With the leaf/sub queues, you once again assign a max-limit to each, this will define how much bandwidth is allowed through that specific queue under any circumstances. Then you define a limit-at for each sub queue, this will define how much bandwidth is guaranteed to each child of the parent. Everyone must be allowed their minimum bandwidth before the priority kicks in.

The priority setting defines who gets the left over bandwidth, if any, first out of the pool.
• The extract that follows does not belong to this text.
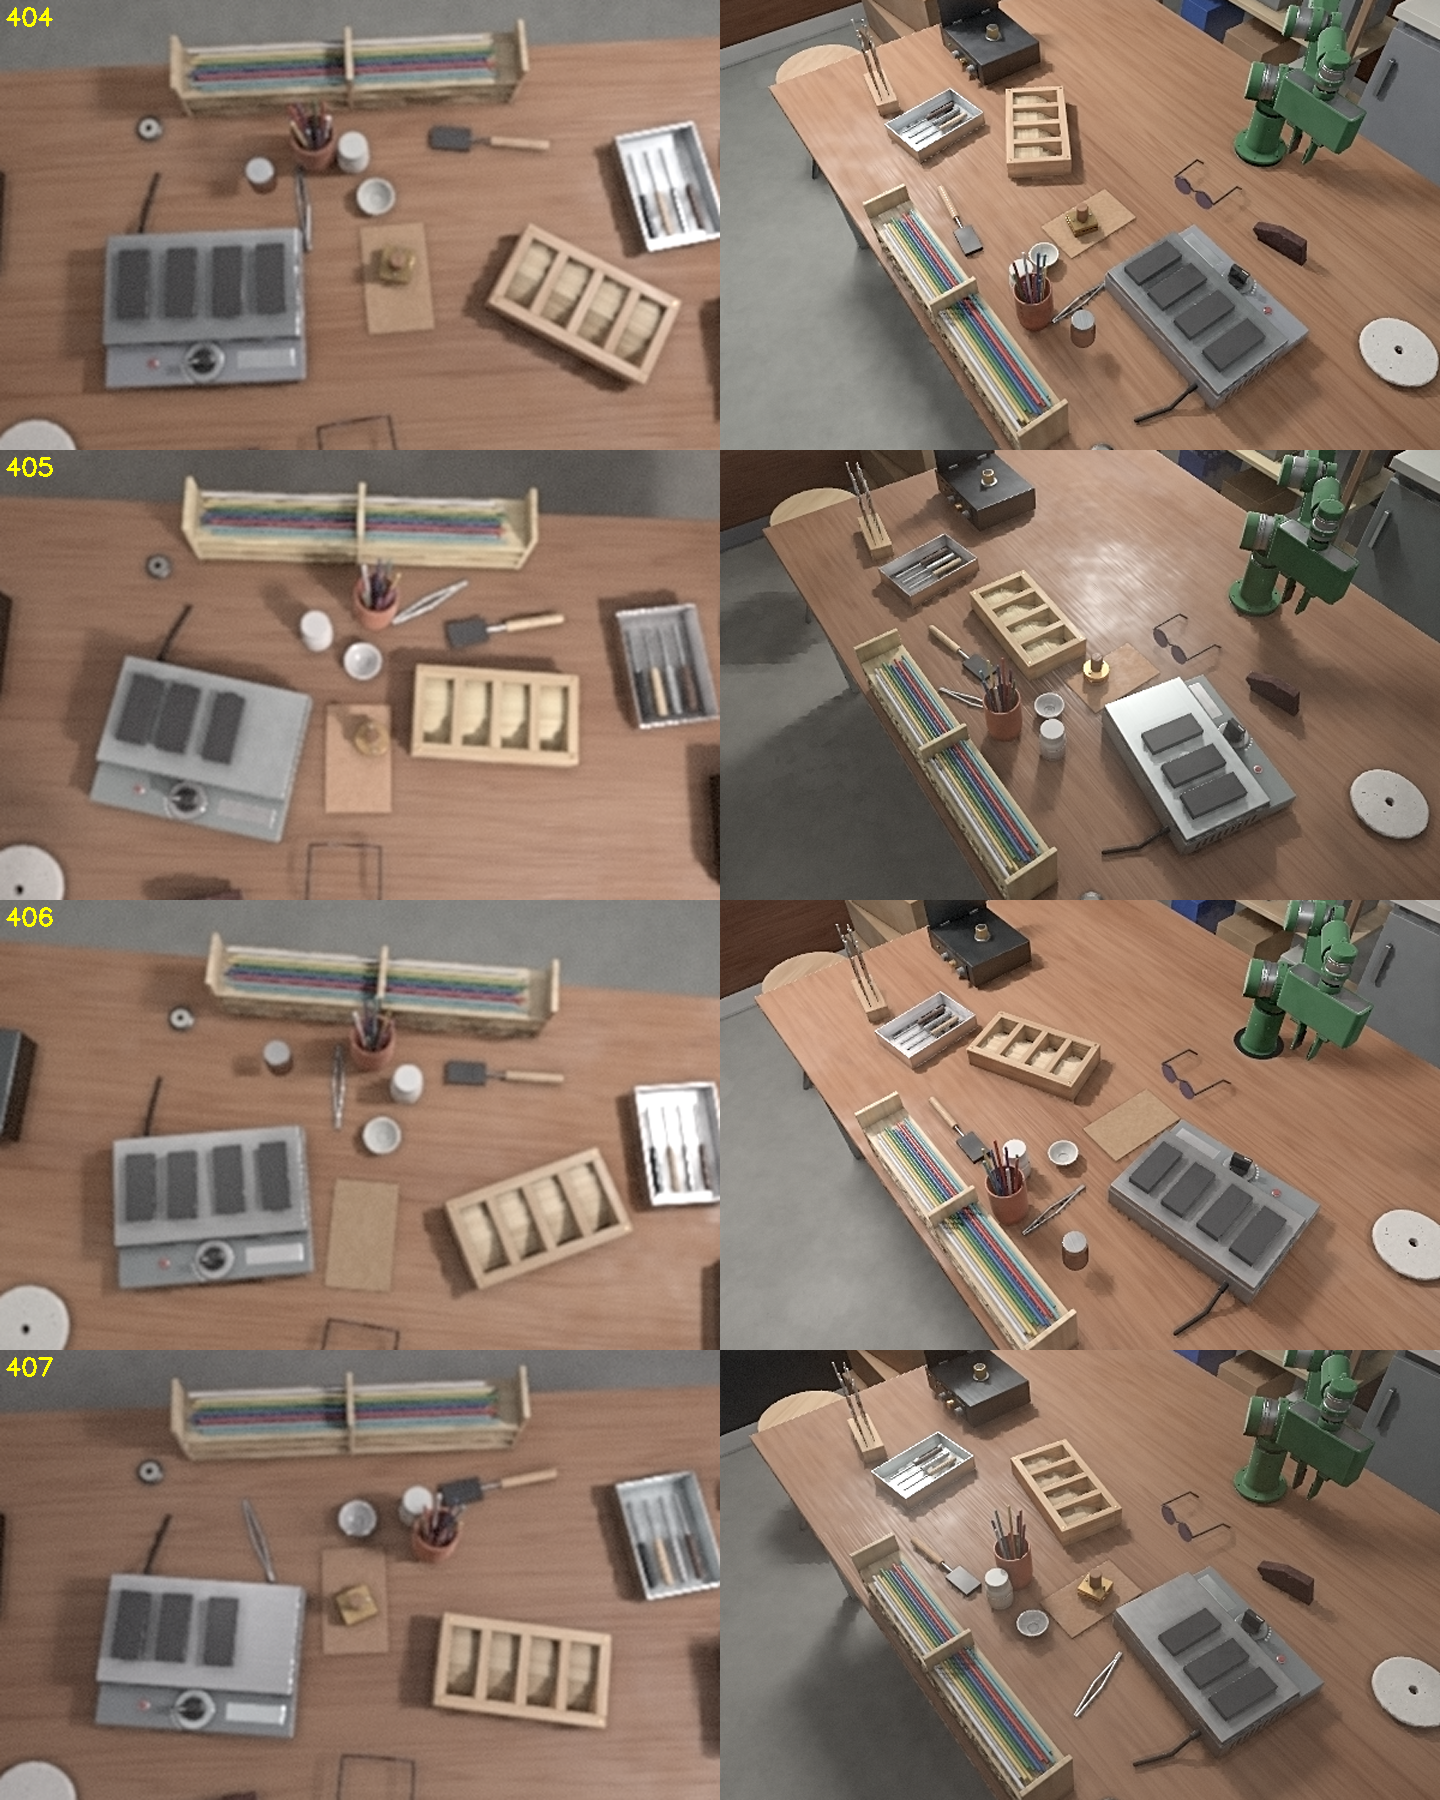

Once the one with the higher priority gets what they want out of the left overs, the next person in line gets what is left over, and so on down the line.

This article on the Wiki is what started me down the path to understanding queue's in the MikroTik a lot better:
http://wiki.mikrotik.com/wiki/Manual:Connection_Rate

Re: QUEUES TO GUARANTEE BANDWIDTH

Posted: Fri Dec 18, 2015 6:16 pm
by ZeroByte
Thank you both for your time and efforts.

CIR means committed information rate.
Yep
limit-at=xxxx is the CIR.
max-limit = the 7Mbps hard speed limit, regardless of any additional bandwidth being available.

I believe I can create a queue that limits both customers to 7 megs max and that's
it regardless of what bandwidth is still unused, without having to 'grab' the queues by
limiting the envelope queue to 90 percent of 10 megs.

Which customer gets the full 7 megs max would depend on priority, the higher priority one would get it,
and the lower one would get what's left.

Is that right?

Is that all we are doing here? Or is there really a separate command to guarantee that one
won't get less than 7?
guaranteed minimum available to a user = CIR = limit-at.

When servicing queues, ROS will make sure that all queues have been given their minimum bandwidth first. It services higher priority (lower priority number) queues first among queues which are below the guaranteed minimum.

Once all queues are at or above minimum, then the priorities are the tie-breaker for the available bandwidth. Any queue at max-limit is not going to get any more service, even if at higher priority.

If you want to give one user a CIR but not others, then you could classify traffic to the "platinum" customer with packet marks, make the rest of the packets get "default" marks. Then have two simple queues where the basic queue is unlimited but low priority, and the priority queue is limited max and given a CIR. That should give the behavior you want.